Understanding Mixed Number Subtraction
Mixed numbers are numbers that have both whole numbers and
fractions.
When subtracting mixed numbers with different denominators, we need to find a common denominator first.
This makes the fractions compatible so we can subtract them easily!
Step-by-Step Guide
1️⃣ Convert the mixed numbers to improper fractions
2️⃣ Find a common denominator for the fractions
3️⃣ Subtract the numerators and keep the denominator
4️⃣ Simplify the result if possible
5️⃣ Convert back to a mixed number if needed
Let's Practice Together!
Example 1: Subtract \(2\frac{3}{4} - 1\frac{1}{2}\)
1. Convert to improper fractions:
\(2\frac{3}{4} = \frac{11}{4}\) and \(1\frac{1}{2} = \frac{3}{2}\)

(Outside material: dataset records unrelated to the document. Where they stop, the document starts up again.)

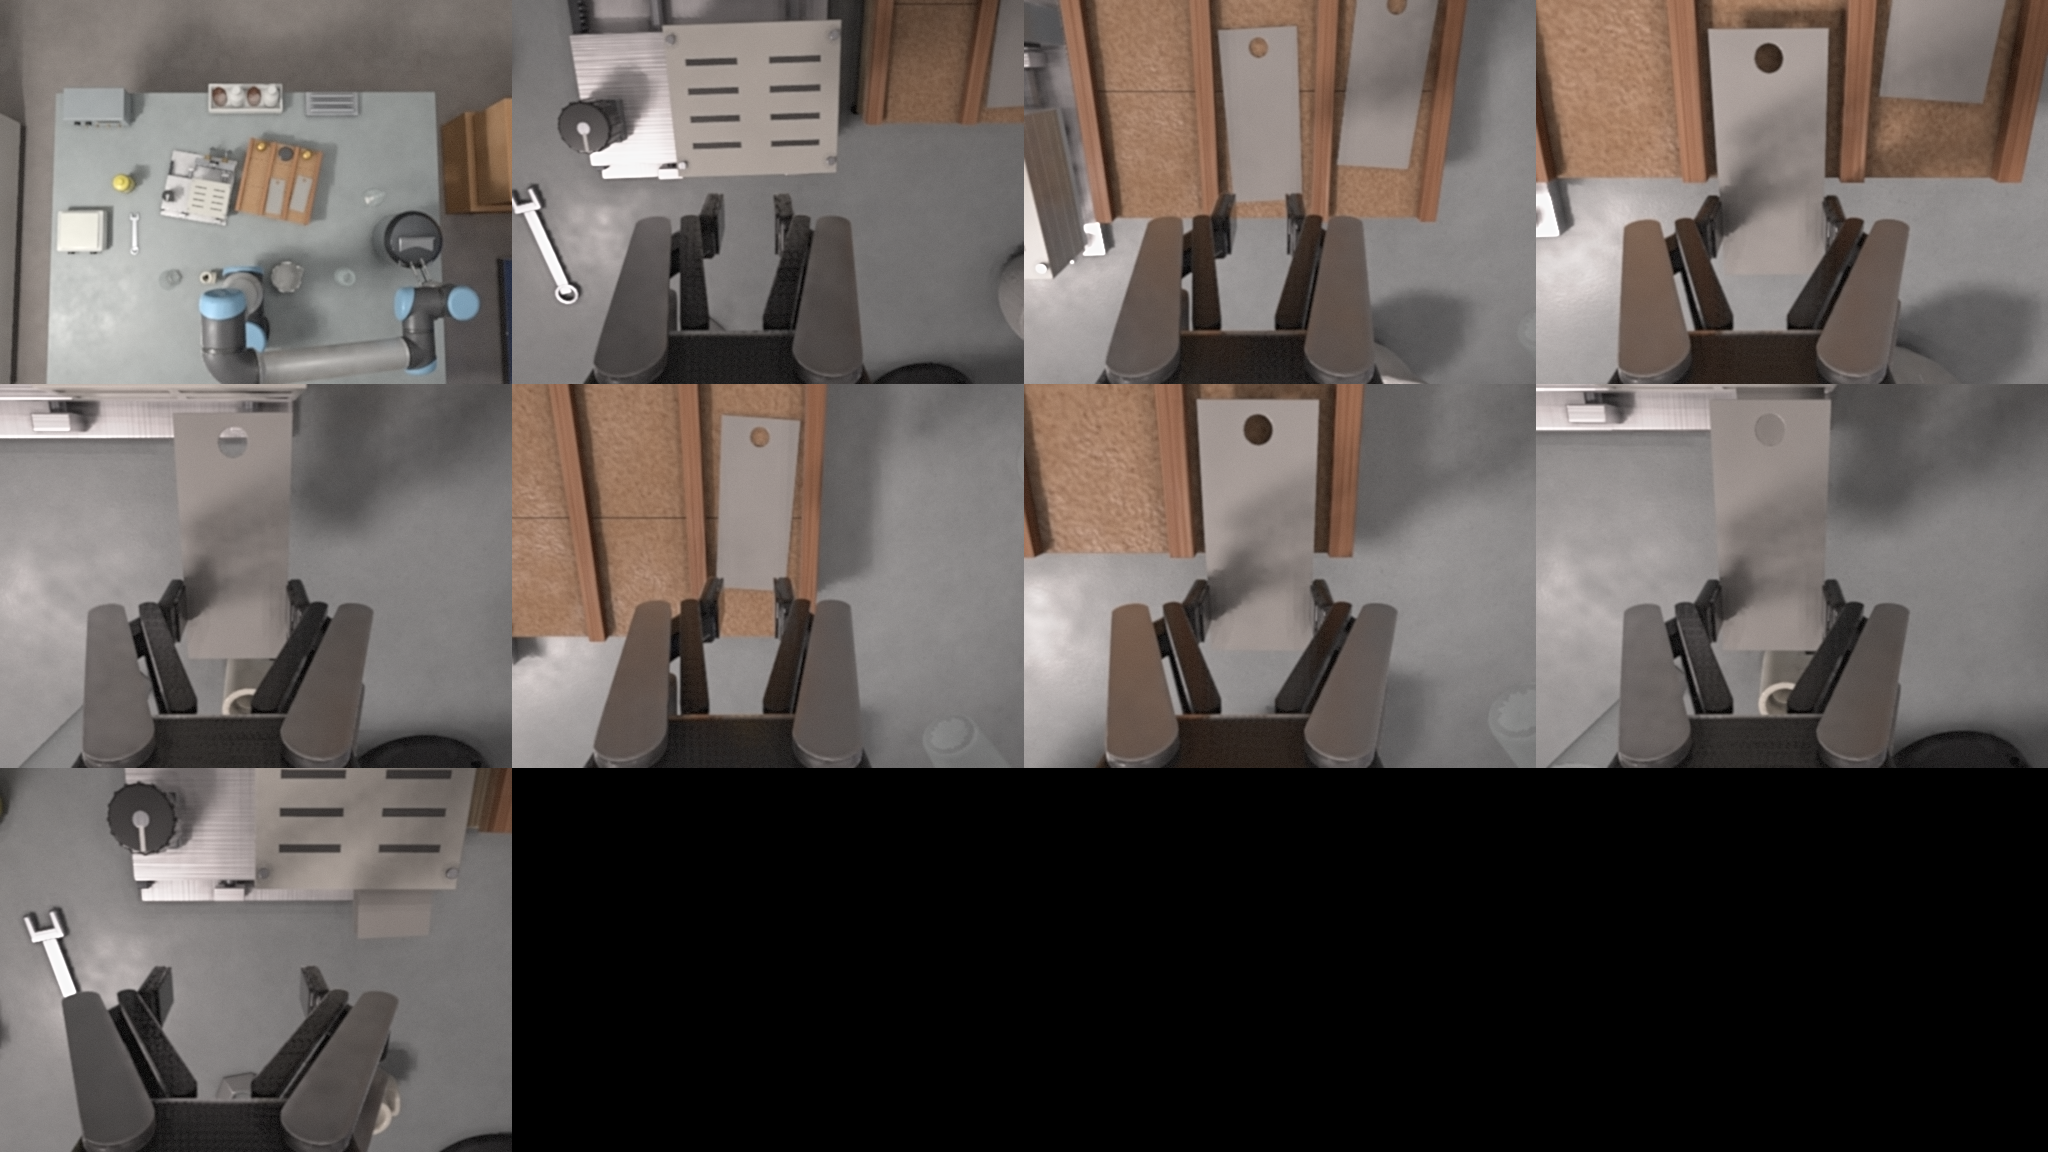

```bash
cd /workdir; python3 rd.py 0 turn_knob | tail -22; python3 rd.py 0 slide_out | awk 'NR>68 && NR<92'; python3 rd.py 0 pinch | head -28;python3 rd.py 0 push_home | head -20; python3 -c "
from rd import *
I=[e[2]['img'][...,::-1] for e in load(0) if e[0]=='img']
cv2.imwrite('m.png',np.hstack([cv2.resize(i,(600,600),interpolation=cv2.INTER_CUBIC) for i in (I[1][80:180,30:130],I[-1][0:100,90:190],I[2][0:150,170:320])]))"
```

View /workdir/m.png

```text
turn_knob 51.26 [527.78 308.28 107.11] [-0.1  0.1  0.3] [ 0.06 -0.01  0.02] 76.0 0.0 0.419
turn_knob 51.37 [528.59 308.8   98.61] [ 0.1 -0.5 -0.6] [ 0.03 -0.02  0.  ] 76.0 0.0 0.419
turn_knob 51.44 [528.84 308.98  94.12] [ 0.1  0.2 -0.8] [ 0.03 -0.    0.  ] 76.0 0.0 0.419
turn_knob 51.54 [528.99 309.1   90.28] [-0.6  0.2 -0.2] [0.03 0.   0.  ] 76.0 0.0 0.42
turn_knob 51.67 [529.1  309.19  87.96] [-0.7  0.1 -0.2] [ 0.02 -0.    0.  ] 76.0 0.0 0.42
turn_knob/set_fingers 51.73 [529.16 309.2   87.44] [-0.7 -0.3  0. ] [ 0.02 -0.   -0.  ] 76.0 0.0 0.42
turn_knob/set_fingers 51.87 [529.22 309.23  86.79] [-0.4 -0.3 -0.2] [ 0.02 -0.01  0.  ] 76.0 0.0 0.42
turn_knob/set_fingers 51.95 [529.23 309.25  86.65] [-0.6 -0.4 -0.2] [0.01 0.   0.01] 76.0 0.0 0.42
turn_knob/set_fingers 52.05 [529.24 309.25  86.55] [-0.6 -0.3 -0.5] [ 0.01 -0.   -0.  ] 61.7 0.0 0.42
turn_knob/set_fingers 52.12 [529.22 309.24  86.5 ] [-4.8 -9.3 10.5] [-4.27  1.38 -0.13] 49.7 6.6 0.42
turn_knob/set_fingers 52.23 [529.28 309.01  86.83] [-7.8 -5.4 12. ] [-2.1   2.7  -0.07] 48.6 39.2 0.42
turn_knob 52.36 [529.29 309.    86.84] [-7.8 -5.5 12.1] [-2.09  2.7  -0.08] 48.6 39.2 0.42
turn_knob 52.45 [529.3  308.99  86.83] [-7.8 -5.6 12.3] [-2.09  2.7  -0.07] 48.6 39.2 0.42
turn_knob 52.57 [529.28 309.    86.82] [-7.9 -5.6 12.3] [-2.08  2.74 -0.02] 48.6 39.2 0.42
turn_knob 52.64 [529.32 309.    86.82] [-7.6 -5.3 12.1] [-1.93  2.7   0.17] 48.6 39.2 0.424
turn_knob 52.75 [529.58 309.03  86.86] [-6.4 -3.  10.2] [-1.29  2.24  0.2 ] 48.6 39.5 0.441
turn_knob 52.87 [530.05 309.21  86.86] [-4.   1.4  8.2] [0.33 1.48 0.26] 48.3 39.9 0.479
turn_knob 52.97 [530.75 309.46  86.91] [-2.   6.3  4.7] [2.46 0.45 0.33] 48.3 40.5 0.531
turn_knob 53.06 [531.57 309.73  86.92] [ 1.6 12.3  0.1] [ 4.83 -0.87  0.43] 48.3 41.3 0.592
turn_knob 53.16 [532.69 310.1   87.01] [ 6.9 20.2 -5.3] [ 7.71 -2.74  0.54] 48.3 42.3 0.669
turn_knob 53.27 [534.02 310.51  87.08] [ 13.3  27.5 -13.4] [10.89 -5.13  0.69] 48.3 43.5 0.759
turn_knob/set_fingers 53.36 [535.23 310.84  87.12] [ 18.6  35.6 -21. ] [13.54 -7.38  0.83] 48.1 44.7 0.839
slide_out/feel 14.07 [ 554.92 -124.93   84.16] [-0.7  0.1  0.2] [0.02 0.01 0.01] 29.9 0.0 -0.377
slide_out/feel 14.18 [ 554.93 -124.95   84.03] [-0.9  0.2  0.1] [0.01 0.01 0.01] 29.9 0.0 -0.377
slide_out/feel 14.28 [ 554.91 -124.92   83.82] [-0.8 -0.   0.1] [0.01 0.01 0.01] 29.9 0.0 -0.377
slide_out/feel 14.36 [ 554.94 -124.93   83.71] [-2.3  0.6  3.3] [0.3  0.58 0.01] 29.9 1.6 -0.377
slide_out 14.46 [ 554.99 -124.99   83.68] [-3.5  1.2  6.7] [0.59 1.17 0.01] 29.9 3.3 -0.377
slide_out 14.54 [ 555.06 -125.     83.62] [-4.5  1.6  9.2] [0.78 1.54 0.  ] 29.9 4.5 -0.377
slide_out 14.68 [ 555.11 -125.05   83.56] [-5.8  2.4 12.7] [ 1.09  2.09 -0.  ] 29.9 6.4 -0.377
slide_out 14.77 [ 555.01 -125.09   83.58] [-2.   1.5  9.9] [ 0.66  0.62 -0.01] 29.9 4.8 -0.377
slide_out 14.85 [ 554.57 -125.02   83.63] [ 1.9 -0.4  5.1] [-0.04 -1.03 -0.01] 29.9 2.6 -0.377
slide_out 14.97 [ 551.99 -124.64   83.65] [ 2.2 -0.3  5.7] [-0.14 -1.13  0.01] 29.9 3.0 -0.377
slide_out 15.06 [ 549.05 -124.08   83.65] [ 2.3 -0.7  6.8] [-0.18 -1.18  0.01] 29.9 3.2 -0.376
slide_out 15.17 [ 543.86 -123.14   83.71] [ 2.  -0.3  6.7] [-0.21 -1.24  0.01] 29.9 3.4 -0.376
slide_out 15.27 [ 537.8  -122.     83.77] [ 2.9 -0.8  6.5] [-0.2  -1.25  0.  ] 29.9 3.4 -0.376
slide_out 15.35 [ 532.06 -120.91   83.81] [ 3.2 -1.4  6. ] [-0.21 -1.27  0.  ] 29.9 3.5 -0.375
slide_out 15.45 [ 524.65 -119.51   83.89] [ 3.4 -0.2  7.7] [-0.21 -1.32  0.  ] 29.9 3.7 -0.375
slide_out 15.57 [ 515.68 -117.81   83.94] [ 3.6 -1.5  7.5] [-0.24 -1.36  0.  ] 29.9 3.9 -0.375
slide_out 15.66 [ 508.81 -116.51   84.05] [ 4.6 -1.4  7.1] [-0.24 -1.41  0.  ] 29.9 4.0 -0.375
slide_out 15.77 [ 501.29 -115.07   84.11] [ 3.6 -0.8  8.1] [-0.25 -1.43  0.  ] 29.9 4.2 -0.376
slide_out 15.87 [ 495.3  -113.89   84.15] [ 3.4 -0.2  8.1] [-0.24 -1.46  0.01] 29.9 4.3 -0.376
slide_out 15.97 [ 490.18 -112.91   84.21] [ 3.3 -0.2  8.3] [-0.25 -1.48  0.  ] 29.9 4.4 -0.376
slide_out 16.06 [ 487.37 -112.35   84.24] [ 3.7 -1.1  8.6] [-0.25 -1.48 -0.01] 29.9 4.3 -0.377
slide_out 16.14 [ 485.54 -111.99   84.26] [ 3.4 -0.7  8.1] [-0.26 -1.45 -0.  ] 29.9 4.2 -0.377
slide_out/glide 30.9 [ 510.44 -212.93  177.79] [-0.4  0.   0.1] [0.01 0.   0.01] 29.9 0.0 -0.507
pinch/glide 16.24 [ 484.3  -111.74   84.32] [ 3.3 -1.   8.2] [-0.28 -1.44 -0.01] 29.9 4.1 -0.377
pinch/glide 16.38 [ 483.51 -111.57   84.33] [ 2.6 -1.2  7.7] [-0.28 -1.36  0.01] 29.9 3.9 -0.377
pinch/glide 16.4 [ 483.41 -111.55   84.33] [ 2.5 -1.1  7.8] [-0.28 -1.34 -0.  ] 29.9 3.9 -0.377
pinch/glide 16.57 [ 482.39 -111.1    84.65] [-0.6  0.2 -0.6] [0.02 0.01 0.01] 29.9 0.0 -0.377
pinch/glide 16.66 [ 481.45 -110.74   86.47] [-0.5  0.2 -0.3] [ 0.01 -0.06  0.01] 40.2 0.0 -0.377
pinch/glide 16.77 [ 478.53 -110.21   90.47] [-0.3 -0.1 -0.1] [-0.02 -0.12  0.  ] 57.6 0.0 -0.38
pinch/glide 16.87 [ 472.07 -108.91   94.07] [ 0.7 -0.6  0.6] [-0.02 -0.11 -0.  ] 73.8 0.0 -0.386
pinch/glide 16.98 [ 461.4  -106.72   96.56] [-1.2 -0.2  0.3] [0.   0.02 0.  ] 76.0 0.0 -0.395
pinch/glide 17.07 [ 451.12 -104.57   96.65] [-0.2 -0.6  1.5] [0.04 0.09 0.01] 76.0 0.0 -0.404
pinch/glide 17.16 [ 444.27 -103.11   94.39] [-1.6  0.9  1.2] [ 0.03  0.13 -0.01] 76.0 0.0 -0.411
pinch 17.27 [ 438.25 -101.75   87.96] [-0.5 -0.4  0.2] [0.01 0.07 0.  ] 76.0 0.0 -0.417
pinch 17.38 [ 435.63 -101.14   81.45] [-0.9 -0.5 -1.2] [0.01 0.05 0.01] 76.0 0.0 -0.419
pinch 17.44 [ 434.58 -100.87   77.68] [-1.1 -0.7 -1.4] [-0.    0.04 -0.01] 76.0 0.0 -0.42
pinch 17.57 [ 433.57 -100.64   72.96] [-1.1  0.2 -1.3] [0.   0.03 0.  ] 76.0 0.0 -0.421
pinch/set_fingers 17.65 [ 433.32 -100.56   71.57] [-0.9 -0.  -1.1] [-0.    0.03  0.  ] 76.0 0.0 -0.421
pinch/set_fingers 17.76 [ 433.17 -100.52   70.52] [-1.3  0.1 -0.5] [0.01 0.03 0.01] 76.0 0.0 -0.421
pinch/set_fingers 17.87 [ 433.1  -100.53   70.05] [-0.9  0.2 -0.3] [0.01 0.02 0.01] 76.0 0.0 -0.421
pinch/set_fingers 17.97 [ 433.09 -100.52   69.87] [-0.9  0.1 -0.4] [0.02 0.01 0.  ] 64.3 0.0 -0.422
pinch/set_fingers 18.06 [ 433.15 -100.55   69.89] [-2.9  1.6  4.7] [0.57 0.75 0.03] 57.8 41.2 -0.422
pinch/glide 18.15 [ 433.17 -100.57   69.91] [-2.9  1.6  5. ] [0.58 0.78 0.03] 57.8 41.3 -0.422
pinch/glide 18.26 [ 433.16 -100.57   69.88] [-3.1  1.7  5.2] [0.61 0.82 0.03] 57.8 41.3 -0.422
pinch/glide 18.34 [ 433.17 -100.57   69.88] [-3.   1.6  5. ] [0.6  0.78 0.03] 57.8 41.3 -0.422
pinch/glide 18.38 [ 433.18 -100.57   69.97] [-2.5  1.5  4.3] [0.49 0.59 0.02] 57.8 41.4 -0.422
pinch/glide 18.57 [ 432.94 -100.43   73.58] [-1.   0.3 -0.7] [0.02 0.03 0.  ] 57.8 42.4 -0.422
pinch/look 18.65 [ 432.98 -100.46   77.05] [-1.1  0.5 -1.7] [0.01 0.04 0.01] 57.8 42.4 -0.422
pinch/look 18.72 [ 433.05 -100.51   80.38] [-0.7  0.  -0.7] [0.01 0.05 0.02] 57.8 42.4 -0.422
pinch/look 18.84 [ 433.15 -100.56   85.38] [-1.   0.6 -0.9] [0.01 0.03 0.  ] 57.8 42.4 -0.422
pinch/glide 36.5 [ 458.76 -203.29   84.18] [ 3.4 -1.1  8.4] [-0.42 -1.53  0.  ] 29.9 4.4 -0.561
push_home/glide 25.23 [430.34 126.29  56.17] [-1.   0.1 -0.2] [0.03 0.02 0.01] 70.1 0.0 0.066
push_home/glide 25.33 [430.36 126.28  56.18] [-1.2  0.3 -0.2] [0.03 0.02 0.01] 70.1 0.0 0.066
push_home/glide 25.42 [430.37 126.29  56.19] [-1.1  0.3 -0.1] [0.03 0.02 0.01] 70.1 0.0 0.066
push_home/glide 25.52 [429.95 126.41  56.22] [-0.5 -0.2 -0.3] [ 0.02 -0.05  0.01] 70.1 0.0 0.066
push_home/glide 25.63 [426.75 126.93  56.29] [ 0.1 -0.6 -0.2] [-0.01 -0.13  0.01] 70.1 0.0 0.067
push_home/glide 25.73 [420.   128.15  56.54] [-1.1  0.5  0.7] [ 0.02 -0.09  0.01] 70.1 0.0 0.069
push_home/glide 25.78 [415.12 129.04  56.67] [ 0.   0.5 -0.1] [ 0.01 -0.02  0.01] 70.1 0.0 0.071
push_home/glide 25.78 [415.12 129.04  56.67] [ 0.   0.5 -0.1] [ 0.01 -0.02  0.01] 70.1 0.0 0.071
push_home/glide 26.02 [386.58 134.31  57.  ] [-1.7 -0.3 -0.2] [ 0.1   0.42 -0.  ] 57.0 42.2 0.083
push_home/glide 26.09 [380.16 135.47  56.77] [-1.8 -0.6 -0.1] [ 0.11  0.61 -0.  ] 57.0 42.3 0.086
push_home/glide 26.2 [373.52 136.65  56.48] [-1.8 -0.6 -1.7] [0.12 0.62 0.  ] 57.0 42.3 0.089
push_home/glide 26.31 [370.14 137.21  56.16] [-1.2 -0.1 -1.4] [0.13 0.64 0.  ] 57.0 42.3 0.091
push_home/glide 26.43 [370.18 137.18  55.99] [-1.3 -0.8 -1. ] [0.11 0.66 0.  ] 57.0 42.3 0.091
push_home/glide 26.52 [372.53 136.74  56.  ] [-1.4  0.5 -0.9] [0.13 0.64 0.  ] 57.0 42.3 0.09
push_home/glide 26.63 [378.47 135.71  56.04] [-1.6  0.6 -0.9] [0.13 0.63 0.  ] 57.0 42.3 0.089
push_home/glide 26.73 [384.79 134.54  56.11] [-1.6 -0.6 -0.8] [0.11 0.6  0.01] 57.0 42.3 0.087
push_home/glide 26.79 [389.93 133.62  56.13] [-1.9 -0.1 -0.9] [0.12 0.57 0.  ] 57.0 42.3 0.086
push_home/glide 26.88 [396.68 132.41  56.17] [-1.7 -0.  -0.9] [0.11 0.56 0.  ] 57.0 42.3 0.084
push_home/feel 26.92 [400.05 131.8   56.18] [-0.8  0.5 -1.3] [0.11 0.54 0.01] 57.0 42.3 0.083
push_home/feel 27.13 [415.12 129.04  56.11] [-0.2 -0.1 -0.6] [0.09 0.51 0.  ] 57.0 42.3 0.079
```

2. Find common denominator (4):
\(\frac{11}{4} - \frac{6}{4} = \frac{5}{4}\)
3. Convert back to mixed number:
\(\frac{5}{4} = 1\frac{1}{4}\)
Final answer: \(1\frac{1}{4}\)
Example 2: Subtract \(3\frac{2}{5} - 1\frac{3}{4}\)
1. Convert to improper fractions:
\(3\frac{2}{5} = \frac{17}{5}\) and \(1\frac{3}{4} = \frac{7}{4}\)
2. Find common denominator (20):
\(\frac{17}{5} = \frac{68}{20}\) and \(\frac{7}{4} = \frac{35}{20}\)
3. Subtract numerators:
\(\frac{68}{20} - \frac{35}{20} = \frac{33}{20}\)
4. Convert back to mixed number:
\(\frac{33}{20} = 1\frac{13}{20}\)
Final answer: \(1\frac{13}{20}\)
Parent Tips 🌟
- Kitchen Math: Use measuring cups to demonstrate mixed numbers in real life - subtract 1½ cups from 2¾ cups of flour in a recipe.
- Visual Aids: Draw pizzas or pies divided into different fractions to show why common denominators are needed.
- Step Check: Have your child explain each step out loud - understanding why we convert to improper fractions is key!